Se lembrarmos Santo Agostinho, para quem pecado é o “mau uso da liberdade para produzir em si seu próprio conceito de bem, se afastando de Deus” podemos dar adeus ao paraíso e comprar nossa passagem para o inferno

A inveja não é o melhor dos sentimentos, mas como não invejar os heróis? O problema reside em escolher o herói certo pra invejar. No final dos anos oitenta, quando a internet ainda não tinha tornado possível acompanhar e interagir em tempo real com tudo que acontece nos lugares mais distantes, só existiam duas classes de pessoas capazes de conhecer o mundo: os milionários e intercambiários do Rotary. Como ter dinheiro não é escolha, os rotarianos eram os heróis certos para invejar.

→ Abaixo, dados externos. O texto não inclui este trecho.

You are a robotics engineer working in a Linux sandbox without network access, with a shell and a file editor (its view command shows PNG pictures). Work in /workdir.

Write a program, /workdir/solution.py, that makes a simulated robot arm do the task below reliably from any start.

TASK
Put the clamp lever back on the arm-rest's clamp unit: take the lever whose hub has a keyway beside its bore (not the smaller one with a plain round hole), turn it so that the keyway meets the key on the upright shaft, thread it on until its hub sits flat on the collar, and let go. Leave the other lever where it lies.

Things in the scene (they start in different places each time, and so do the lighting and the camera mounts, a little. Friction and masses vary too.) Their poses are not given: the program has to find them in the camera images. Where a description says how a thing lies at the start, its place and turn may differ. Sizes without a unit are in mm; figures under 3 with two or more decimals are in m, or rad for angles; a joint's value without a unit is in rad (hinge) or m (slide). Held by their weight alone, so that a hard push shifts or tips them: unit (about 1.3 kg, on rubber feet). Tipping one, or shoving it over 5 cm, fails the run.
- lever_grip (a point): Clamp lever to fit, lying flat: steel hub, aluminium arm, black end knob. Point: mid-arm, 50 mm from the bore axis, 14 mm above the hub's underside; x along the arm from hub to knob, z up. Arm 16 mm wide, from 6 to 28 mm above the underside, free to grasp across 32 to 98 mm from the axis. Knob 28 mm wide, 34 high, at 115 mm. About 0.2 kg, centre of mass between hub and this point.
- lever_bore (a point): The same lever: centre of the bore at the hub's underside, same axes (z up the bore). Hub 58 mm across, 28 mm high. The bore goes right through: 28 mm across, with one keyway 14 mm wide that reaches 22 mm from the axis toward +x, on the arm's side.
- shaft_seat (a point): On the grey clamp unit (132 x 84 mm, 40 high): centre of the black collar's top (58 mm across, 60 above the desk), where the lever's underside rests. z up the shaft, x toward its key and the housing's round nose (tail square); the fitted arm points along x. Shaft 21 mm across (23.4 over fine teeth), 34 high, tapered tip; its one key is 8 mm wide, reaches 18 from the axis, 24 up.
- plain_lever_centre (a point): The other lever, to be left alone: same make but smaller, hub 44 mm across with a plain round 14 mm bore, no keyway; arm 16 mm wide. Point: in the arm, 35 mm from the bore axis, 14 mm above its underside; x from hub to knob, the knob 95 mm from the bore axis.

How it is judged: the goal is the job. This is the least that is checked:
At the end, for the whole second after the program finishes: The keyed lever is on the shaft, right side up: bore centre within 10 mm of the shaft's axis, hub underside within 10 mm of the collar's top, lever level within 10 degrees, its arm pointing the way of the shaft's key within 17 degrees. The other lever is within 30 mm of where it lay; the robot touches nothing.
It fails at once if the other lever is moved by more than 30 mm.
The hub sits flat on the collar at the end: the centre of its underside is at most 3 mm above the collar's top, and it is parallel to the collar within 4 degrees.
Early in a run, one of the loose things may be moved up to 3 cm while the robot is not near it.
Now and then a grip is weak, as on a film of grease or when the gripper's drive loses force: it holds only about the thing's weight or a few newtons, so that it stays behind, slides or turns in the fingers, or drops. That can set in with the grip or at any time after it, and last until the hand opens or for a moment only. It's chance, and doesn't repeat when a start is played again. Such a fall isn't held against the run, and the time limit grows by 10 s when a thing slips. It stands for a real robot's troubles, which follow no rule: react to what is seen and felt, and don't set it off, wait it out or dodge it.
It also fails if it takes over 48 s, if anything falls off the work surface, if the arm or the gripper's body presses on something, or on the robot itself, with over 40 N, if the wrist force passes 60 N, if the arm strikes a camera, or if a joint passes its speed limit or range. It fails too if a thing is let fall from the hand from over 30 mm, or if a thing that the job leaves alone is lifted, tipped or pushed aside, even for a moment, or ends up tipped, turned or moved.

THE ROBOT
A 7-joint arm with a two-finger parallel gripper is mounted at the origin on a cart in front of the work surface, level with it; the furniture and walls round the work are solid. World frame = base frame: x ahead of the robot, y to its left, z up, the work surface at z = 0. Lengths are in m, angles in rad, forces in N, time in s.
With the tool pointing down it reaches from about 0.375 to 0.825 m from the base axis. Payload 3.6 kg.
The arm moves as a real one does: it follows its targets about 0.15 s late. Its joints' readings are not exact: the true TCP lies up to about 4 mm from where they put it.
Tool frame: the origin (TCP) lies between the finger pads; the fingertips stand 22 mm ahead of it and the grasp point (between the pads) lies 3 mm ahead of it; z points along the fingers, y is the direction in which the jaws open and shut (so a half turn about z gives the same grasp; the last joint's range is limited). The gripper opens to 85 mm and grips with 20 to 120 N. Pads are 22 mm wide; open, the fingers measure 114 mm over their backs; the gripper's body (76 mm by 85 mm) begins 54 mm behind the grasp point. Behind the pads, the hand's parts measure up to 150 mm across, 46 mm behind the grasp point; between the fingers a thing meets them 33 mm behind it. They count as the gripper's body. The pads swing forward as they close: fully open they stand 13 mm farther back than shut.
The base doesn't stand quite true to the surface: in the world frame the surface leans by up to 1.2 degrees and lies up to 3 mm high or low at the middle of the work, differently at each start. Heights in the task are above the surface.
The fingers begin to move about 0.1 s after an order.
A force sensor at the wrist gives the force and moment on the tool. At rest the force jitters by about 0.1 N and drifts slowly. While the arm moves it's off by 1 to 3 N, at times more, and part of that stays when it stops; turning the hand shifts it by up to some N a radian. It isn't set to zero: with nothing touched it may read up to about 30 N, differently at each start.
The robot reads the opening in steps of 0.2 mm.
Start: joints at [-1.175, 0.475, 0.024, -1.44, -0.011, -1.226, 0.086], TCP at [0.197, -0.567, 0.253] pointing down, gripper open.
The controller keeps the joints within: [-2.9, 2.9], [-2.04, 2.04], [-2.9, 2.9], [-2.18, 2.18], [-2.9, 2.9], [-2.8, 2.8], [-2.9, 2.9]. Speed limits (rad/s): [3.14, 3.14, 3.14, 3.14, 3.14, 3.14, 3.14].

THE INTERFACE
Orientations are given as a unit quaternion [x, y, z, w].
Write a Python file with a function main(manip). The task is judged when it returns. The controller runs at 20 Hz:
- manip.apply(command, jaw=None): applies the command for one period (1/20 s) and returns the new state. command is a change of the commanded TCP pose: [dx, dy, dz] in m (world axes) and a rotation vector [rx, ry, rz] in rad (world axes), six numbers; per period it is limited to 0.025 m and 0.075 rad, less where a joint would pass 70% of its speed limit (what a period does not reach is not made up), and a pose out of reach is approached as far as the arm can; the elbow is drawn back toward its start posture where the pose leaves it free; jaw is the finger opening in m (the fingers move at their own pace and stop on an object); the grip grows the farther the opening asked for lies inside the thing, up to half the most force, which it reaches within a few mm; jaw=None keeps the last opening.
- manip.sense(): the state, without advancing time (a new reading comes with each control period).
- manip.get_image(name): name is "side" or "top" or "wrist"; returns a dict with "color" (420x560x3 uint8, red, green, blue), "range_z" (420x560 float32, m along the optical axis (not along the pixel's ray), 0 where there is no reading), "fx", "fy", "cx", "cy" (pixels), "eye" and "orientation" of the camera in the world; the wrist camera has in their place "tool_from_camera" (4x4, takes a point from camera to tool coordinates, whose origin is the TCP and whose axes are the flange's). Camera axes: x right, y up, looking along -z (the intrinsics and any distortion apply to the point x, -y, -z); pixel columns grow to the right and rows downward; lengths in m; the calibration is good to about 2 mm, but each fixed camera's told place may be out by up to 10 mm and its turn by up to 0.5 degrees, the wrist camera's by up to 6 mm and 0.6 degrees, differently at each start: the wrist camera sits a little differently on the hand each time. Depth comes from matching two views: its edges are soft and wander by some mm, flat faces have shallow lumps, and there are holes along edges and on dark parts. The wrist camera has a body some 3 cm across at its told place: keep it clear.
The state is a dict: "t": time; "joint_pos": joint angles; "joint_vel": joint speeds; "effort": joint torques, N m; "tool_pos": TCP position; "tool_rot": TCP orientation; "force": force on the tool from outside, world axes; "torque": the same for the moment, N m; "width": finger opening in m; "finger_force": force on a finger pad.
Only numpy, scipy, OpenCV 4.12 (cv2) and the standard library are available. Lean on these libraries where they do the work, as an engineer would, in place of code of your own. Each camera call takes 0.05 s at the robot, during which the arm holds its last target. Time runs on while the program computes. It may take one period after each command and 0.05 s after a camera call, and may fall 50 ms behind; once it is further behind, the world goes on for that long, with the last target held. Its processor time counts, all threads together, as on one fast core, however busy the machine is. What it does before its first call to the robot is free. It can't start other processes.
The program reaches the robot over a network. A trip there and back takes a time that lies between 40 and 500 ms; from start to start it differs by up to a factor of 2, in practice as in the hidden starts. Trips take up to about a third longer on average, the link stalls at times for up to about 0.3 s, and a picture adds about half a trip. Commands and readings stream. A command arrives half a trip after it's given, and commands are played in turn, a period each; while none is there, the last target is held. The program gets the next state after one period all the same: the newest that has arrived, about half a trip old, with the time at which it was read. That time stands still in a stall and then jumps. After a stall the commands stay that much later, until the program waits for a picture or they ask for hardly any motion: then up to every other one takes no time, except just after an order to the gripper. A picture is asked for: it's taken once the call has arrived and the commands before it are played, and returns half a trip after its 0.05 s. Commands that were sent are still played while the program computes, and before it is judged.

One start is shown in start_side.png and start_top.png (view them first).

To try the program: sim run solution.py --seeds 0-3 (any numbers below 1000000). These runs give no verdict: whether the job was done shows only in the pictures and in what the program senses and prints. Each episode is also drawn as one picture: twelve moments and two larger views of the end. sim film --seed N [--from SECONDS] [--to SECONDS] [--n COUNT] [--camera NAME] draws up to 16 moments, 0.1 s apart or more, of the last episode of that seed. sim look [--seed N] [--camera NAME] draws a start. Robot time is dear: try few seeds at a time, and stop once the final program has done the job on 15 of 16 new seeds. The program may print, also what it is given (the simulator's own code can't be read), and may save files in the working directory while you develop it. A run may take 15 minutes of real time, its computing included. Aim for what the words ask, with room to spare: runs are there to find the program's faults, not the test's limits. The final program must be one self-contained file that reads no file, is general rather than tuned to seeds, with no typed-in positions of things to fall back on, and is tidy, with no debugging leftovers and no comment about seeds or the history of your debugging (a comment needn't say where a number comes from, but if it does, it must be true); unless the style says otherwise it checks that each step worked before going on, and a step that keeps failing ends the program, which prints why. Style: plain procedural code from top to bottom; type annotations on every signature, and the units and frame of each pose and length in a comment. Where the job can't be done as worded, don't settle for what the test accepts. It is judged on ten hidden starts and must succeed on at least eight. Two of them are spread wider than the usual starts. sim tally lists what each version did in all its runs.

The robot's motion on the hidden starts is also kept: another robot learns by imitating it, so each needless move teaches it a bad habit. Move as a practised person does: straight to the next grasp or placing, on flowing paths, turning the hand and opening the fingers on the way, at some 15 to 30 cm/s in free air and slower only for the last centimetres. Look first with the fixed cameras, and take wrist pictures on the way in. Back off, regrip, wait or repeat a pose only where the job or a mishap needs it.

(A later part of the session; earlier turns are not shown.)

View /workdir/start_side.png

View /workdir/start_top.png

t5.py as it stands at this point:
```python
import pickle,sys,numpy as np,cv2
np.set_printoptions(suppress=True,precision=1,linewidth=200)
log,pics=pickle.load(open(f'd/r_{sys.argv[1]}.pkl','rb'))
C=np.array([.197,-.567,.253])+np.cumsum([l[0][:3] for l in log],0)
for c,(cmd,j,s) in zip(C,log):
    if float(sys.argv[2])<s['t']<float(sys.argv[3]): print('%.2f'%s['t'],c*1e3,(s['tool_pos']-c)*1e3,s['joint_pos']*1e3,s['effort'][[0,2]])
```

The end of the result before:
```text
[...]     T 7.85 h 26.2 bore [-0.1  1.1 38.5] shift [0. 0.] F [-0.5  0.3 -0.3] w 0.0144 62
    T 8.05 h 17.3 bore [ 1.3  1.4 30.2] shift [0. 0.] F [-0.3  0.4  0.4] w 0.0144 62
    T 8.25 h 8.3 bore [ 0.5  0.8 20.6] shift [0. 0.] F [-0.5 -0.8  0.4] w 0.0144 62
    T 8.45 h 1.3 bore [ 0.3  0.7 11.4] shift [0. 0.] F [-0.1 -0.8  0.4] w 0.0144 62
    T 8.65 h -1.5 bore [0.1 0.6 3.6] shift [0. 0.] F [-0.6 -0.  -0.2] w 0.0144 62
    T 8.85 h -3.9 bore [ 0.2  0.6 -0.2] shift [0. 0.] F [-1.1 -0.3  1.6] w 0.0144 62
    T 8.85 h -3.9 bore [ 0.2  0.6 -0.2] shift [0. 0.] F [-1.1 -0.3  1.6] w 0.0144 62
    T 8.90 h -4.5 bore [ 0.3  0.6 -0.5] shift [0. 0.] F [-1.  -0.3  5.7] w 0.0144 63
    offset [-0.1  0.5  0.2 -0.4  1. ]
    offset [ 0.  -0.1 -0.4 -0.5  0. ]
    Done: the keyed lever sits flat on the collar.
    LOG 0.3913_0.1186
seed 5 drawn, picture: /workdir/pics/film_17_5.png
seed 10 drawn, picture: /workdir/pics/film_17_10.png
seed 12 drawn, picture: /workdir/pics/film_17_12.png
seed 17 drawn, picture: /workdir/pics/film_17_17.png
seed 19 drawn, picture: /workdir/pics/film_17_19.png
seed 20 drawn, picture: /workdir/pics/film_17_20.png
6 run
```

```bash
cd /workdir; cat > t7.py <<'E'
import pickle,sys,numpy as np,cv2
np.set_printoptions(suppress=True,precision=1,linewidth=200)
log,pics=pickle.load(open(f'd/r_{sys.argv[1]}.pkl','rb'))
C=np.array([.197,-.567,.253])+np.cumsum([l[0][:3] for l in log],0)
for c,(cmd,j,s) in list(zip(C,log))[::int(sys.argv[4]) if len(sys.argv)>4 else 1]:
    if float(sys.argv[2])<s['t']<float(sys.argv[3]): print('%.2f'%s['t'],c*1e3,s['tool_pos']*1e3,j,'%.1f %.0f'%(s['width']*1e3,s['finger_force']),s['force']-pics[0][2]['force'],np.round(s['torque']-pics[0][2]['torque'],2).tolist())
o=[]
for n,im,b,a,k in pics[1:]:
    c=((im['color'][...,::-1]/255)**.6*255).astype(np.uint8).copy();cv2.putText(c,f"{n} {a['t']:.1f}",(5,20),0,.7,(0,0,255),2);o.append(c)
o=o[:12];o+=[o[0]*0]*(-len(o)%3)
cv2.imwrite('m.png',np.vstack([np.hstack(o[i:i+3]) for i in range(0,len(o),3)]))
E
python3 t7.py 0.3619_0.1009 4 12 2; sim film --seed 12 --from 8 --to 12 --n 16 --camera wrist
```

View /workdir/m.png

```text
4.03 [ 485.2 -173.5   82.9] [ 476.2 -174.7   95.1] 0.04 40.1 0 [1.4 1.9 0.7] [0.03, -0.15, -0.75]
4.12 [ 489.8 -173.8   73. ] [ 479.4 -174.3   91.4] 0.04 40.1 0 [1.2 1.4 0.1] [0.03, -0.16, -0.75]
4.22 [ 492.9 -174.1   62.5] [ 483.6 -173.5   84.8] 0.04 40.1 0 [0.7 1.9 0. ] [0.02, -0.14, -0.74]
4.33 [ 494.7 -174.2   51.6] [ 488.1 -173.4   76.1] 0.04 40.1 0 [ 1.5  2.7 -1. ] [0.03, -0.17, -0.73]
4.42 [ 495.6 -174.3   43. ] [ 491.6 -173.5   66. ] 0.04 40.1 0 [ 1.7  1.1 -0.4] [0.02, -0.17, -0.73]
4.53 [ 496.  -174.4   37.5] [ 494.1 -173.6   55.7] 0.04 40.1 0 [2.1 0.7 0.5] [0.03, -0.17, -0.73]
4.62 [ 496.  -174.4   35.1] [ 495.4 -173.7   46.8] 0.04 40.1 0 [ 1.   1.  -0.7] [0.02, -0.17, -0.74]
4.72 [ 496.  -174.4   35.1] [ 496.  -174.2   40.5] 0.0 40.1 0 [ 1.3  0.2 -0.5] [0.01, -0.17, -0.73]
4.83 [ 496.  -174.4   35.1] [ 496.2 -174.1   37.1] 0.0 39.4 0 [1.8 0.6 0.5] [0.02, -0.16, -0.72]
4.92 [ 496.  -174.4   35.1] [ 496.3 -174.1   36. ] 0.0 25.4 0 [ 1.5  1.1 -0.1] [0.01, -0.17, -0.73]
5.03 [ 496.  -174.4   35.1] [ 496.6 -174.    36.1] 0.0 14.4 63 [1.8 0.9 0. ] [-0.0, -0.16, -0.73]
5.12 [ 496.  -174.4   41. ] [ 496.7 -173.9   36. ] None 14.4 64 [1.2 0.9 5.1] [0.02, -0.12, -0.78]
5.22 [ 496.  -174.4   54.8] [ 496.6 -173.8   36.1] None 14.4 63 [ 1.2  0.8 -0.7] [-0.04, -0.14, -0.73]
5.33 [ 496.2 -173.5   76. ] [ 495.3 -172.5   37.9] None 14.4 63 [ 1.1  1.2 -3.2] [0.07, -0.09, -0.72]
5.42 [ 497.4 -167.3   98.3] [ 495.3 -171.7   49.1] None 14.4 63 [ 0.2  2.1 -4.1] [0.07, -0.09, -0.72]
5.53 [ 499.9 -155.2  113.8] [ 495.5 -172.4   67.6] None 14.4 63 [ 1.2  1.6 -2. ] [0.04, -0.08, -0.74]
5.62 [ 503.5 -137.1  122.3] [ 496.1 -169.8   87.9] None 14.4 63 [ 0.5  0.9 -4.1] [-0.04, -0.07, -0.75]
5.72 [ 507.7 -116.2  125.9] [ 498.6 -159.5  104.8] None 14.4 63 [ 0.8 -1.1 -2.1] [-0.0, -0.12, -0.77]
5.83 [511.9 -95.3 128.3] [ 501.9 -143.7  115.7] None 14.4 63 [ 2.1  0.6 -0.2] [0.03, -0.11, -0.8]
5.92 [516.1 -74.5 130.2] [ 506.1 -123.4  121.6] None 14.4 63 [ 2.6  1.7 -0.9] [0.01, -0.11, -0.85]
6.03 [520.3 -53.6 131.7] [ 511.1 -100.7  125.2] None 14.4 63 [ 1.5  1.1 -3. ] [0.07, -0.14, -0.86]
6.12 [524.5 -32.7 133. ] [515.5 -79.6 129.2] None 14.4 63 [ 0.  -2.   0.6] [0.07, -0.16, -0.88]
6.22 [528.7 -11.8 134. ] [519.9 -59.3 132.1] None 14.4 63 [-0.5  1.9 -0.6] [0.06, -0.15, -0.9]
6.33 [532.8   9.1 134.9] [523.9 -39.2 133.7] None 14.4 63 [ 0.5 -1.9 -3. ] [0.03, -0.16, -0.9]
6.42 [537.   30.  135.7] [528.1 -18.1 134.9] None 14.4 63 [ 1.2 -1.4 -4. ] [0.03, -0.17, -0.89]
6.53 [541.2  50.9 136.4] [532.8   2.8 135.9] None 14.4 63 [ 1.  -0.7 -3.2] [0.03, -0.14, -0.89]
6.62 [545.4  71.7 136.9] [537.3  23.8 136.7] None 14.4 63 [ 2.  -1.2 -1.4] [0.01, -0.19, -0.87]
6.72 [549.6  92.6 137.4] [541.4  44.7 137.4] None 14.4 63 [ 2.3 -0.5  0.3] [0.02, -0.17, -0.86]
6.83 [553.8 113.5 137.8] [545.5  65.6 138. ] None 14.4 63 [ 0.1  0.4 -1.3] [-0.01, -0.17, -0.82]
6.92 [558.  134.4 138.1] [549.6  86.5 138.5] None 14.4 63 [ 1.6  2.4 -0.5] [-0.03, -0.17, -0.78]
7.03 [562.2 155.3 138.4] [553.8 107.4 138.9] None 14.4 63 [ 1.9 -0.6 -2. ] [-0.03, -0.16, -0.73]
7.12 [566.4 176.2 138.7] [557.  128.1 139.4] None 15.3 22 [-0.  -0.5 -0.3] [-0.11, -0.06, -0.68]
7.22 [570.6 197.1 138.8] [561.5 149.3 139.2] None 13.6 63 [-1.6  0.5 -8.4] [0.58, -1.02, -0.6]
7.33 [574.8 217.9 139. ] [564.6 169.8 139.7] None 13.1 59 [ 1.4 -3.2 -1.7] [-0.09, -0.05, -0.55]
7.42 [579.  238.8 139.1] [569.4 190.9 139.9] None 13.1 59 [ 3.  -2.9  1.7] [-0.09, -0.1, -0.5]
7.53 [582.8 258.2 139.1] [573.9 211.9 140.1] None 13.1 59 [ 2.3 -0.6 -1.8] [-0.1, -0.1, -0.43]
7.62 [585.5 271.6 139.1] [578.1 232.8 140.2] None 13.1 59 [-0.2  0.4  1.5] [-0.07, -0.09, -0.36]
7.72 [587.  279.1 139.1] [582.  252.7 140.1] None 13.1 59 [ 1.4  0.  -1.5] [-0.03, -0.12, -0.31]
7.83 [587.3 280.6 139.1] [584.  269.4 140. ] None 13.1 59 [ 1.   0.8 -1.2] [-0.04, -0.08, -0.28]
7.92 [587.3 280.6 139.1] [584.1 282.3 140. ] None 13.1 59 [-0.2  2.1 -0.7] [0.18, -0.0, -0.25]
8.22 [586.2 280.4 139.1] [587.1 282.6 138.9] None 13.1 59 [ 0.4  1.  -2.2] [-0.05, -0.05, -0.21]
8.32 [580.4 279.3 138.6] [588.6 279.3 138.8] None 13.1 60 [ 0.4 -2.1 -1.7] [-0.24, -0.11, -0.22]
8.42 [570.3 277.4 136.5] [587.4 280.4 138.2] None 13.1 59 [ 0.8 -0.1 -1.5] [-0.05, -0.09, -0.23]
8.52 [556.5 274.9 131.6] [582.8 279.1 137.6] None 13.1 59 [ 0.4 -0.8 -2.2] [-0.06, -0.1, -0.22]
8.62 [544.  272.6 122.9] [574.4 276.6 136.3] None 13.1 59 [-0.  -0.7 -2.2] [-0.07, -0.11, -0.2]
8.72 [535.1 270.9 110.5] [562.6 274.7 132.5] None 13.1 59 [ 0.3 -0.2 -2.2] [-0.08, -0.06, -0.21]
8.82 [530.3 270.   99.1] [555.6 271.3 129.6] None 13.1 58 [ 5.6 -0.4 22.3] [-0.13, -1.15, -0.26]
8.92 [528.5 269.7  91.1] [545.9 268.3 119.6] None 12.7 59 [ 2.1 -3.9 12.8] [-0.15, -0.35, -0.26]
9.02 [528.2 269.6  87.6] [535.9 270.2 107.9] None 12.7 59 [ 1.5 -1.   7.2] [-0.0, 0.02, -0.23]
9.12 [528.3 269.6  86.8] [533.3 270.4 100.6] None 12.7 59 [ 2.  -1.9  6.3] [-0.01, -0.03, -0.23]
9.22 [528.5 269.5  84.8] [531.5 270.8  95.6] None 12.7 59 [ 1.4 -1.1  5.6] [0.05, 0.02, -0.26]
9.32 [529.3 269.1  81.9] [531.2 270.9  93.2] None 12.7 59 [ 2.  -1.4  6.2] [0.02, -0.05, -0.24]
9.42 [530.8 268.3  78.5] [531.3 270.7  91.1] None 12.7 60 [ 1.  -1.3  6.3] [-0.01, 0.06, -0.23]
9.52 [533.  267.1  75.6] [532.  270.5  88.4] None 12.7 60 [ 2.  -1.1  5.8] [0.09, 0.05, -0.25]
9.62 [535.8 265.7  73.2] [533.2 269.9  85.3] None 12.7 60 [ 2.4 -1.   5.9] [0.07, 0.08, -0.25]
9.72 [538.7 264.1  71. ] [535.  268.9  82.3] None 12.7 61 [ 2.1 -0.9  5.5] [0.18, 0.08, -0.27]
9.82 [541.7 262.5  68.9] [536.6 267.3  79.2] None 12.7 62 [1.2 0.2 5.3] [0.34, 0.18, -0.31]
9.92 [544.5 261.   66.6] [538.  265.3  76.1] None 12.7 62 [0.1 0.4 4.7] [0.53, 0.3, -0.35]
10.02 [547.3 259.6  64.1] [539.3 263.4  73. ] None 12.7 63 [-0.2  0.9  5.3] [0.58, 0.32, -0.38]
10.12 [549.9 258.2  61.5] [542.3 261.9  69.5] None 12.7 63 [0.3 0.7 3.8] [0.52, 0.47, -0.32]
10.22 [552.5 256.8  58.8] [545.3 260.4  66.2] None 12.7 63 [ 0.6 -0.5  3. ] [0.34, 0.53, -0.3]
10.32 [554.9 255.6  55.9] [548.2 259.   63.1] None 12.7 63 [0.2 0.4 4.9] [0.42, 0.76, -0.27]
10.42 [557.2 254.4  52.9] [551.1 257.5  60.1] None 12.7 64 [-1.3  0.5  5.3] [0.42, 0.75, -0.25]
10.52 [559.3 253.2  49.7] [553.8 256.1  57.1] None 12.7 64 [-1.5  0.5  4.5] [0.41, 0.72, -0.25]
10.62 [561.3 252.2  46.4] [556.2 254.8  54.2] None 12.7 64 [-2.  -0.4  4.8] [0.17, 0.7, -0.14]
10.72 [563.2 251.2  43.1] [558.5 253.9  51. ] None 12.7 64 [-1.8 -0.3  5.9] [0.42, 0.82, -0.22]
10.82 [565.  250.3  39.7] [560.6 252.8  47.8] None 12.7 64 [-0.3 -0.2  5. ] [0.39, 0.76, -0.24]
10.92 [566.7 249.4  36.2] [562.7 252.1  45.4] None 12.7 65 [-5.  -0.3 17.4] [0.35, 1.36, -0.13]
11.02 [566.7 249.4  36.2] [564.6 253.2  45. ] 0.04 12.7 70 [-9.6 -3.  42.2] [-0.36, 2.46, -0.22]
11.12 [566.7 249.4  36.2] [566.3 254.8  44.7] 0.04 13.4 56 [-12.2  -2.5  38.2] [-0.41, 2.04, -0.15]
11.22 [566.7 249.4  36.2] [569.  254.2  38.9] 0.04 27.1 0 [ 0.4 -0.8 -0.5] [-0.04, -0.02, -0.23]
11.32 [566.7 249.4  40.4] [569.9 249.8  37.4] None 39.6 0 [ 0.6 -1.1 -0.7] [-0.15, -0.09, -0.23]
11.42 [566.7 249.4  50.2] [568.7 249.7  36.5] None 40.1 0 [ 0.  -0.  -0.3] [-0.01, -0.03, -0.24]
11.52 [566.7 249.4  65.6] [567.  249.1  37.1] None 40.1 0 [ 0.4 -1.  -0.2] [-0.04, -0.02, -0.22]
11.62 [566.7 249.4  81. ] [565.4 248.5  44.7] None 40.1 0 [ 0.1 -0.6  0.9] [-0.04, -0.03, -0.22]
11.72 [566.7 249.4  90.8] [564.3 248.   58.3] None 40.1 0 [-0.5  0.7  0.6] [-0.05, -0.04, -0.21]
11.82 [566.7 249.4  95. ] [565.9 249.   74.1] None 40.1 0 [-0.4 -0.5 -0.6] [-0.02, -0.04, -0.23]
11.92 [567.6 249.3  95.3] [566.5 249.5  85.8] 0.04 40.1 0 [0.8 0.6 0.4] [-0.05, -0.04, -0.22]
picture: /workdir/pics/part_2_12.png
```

Hospedar estrangeiros era meio caminho para se tornar celebridade. As casas rotarianas tinham iluminação e cheiro peculiares como os templos. Ser amigos de rotariano garantia passe livre para frequentá-las e saber se gringos tomavam banho todo dia, se comiam ovos com bacon pela manhã e se todos passariam a falar inglês automaticamente. Mas, existem heróis até entre os heróis. Eram os afortunados que recebiam as gringas. Aqueles que abrigavam na própria casa uma princesa de olhos verdes e pele de leite. Qualquer candango se transformava em Superman. A questão aqui era saber se elas eram tão liberadas quanto se dizia.

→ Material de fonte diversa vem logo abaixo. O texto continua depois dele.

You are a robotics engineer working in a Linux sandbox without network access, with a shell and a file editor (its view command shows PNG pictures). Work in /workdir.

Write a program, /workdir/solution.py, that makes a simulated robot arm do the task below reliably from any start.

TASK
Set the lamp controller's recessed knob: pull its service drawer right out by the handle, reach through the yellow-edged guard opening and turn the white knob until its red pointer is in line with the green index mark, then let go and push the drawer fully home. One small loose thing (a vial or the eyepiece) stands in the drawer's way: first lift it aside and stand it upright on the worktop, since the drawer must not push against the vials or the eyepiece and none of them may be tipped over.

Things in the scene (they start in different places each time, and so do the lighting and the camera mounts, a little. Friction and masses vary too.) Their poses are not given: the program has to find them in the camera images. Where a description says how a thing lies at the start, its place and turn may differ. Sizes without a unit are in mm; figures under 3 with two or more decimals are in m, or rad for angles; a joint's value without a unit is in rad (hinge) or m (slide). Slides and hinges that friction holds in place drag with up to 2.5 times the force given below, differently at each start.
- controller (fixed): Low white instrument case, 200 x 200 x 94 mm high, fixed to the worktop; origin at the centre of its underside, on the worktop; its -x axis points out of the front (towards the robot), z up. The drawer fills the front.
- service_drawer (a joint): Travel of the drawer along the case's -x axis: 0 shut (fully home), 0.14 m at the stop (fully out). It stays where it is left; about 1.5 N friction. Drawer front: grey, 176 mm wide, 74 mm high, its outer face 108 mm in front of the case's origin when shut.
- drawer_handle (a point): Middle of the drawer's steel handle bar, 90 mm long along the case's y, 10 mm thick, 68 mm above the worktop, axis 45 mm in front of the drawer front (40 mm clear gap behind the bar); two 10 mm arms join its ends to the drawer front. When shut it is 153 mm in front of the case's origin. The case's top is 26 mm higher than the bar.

Vamos repetir: “A inveja não é o melhor dos sentimentos”, mas como fugir dessa tentação? Talvez por isso ela seja considerada pecado. Se lembrarmos Santo Agostinho, para quem pecado é o “mau uso da liberdade para produzir em si seu próprio conceito de bem, se afastando de Deus” podemos dar adeus ao paraíso e comprar nossa passagem para o inferno. Um texto antigo já lembrou ser mais complicado fazer diagnóstico de doenças psíquicas entre religiosos, exatamente porque ao se admitir a presença de inveja, exacerbam-se os mecanismos de projeção e transferência psicótica (Am J Psychoanal.1988 Spring;48(1):43-55. doi: 10.1007/BF01252921).
Só que ninguém deve ter tido inveja daquele garoto de Osasco, que foi enganado por uma falsa promessa de intercâmbio na França. O coitado nem pisou nas terras de Brigitte Bardot. Só perambulou pelos aeroportos do Chile, Peru e Colômbia, em intermináveis conexões, sem banho e sem comida, até ser salvo pela vaquinha feita por amigos para poder voltar pra casa. Esse candidato foi exposto à criptonita antes de vestir capa, sem galgar degraus de heroísmo.
O melhor caminho é resignar-se. Quem não ficou milionário, nem entrou para o Rotary, contente-se em admirar o estrangeiro pelas telas ou me acompanhe pelos círculos mais profundos do inferno, pois ainda invejo o herói que hospedou uma loira espetacular em sua casa, gabando-se de vê-la andar de baby-doll pela casa e ir para seu quarto tão logo caísse a noite, só porque de medo das onças e índios que habitavam o interior do Brasil, como diziam lá na sua terra.

Dr. Manoel Paz Landim
(Cardiologista, Professor
da FAMERP de São José do Rio Preto)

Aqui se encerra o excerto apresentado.